Aphran, briefly separating herself, said, ‘I am almost too close to understand this.’

Jack merely fed through to her his view of the gas giant, adding the spectroscopic analysis of its upper atmosphere which he had made when first arriving in the system. Then he continued to convert himself into a flying particle accelerator.

* * * *

The telefactor released him, and he staggered a couple of paces before going down on his knees. The ground seemed to be shaking, but Cormac could not be sure. The machine protectively circled him on the top of this butte, while he shook his arms trying to return feeling to them and wished the task in his head were so simple.

So this is how madness feels.

Cormac just knew things weren’t operating correctly in his skull. The cold gridlinked Cormac observed this chaotic version of himself trying to re-establish some grip on reality. The aug creature’s attack had left organic damage to his brain, but it had also riddled it with new neural connections and Jain filaments. From both sides Cormac fought doubled perception, because almost like speaker and microphone in conjunction he instinctively knew that he could generate a feedback loop, which in this case would be fatal to him. It was with a kind of horror that he felt his idea of self seemingly slipping away from him, and in his striving to prevent this, he truly understood just how fragile was human awareness, the human ego—how it was just the surface of a very deep and dark pool.

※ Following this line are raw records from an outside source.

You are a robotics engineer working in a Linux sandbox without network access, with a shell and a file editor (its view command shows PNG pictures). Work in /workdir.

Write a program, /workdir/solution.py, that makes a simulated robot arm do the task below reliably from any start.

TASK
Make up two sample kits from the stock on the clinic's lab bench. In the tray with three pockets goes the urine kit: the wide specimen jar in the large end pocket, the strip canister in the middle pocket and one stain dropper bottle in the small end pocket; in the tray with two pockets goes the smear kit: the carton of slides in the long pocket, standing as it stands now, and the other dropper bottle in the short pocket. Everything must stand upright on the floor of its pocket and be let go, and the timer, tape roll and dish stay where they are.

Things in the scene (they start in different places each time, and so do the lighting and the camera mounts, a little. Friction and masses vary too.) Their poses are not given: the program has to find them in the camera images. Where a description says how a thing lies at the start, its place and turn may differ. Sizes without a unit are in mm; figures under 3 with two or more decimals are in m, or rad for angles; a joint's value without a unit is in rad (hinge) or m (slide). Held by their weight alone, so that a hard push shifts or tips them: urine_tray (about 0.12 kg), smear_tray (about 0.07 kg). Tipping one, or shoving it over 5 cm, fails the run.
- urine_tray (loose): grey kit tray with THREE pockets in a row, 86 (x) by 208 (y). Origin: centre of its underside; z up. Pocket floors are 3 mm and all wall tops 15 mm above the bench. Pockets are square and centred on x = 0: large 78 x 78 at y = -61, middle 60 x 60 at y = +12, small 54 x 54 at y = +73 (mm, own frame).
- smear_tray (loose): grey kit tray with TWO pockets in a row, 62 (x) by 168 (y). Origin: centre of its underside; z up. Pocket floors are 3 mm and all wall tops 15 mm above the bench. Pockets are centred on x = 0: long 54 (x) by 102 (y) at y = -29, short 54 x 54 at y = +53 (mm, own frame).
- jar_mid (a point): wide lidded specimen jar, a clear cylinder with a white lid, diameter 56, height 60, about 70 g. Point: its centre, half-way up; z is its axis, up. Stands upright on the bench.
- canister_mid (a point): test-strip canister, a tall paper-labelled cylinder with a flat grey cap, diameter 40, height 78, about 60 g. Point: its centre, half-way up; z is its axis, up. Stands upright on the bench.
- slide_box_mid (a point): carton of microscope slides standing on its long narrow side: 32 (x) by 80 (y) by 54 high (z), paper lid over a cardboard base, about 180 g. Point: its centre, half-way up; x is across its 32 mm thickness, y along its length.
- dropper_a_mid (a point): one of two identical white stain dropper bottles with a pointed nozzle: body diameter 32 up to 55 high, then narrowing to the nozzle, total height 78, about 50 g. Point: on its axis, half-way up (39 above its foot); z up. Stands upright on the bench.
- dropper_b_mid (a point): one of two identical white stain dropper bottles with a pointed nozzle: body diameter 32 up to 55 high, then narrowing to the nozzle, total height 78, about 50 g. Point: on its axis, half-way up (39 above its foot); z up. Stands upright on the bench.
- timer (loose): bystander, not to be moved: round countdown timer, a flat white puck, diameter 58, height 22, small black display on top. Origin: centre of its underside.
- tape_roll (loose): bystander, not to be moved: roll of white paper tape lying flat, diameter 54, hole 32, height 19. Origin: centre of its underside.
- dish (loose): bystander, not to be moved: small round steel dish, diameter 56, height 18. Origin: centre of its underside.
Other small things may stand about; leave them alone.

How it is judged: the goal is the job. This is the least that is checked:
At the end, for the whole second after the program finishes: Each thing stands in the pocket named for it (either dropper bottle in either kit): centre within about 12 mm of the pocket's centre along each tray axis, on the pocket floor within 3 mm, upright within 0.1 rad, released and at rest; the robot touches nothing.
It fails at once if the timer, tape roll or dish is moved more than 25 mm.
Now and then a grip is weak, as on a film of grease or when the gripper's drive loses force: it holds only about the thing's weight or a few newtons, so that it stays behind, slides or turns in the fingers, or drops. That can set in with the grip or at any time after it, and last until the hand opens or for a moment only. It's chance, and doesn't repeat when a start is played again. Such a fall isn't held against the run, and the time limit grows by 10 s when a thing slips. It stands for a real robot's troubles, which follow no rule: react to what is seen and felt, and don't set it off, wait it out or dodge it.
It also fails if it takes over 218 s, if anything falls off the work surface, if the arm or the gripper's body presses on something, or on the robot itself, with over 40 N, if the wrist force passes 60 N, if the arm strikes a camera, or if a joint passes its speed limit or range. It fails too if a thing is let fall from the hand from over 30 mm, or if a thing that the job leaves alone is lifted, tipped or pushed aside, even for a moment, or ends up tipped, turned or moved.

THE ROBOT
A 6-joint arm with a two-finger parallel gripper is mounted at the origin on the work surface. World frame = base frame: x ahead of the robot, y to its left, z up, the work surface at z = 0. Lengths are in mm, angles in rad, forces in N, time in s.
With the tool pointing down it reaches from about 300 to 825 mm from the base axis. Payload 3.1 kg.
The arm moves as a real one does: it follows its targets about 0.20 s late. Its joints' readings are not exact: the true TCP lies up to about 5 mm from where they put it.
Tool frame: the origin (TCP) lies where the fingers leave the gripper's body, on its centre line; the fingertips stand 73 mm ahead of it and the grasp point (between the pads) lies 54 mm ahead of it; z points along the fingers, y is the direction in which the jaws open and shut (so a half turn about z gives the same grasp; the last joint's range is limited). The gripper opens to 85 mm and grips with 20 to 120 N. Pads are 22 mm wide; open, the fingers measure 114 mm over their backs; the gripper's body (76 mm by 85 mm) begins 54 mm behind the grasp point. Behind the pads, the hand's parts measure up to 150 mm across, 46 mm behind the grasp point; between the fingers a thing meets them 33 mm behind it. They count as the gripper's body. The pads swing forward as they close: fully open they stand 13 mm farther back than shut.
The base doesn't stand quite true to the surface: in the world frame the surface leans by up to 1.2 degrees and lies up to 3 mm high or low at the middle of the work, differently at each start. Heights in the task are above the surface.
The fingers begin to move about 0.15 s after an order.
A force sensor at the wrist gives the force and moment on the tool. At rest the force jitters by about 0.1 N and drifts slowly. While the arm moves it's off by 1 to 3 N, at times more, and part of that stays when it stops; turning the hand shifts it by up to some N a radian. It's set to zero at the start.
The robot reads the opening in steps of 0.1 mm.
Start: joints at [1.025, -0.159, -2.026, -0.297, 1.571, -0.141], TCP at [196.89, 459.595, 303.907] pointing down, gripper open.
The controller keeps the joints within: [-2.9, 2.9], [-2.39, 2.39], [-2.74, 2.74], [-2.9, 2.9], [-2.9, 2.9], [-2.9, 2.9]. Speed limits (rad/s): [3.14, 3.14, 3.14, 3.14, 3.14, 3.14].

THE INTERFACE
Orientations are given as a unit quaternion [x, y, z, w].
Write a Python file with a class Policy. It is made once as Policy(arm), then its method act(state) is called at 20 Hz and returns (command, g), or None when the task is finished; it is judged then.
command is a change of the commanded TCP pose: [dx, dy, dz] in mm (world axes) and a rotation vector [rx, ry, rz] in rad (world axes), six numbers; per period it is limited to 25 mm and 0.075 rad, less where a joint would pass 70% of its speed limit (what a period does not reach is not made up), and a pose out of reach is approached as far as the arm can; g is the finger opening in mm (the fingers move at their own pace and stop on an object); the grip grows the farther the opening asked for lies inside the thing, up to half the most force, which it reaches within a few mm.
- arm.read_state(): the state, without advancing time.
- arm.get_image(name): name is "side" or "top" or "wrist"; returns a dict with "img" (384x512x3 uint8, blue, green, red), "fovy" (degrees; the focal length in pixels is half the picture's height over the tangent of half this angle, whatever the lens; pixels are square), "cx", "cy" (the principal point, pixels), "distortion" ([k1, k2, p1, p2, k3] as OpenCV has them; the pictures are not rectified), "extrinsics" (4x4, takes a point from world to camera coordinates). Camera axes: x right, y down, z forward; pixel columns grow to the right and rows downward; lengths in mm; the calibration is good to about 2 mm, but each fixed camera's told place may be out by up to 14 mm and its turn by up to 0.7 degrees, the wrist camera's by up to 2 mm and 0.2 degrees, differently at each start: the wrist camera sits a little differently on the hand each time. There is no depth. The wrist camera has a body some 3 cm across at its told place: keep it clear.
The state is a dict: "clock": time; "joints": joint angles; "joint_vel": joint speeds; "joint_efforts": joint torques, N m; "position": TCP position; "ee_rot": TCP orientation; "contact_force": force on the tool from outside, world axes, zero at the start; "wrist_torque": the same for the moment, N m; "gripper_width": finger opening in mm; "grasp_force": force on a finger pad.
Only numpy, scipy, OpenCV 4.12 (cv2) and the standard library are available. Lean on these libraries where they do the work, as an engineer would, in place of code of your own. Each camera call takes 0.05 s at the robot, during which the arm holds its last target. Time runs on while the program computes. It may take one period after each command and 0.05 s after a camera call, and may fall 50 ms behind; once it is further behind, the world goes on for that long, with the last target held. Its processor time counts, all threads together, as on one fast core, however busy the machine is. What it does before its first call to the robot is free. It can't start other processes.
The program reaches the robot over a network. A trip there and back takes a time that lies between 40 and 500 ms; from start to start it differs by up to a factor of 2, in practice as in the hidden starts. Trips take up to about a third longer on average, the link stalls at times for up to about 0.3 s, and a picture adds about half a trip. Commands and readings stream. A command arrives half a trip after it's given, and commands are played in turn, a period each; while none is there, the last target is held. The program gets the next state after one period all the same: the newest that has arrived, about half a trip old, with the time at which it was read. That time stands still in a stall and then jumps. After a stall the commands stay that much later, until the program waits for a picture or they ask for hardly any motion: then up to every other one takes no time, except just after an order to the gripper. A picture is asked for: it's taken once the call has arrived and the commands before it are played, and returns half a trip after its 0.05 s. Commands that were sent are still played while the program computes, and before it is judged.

Slowly Cormac returned. He regained organic control of his limbs, rather than through the implants inside his skull. But then he hit against the wall of his own pain. To return completely, he must completely feel the hole that had been ripped in behind his ear, his brain swollen inside his skull, and the central empty pit of a migraine that he knew would turn him blind and puking sick. Skellor brought him back some of the way, though not intentionally.

I will find you, agent. My creatures are coming for you.

Along with Skellor’s threat came an image Cormac processed in his gridlink, breaking the remains of awareness he had positioned there. His head feeling on the point of exploding, he saw that projected image in the blind spot opening before him. Half-human creatures scuttled and loped out into the light. Many had pincers where their mouths should have been, or else opening and closing inside their mouths like the organic version of some grotesque doorknocker. One horror possessed a scorpion’s body with a partially human face moulded in chitin. After it came a centaurish thing with the upper half of a woman connected at the waist to an insectile segmented eight-legged lower half. Madness, utter madness, but what did it all mean?

Blinding pain blossoming behind his eyes, Cormac vomited, but resisted the impulse to respond to that communication. Gritting his teeth against the next heave of his stomach, he groped in the thigh pocket of his environment suit, found a medkit and pulled from it a reel of analgesic patches. He wanted to scream at Skellor that the man could not have made these by-blow monstrosities, that it was all a lie. As the first, second, then third patch began to flood his body with their balm, he perceived that the image was indeed real—and guessed the source of those ugly creatures Skellor now controlled.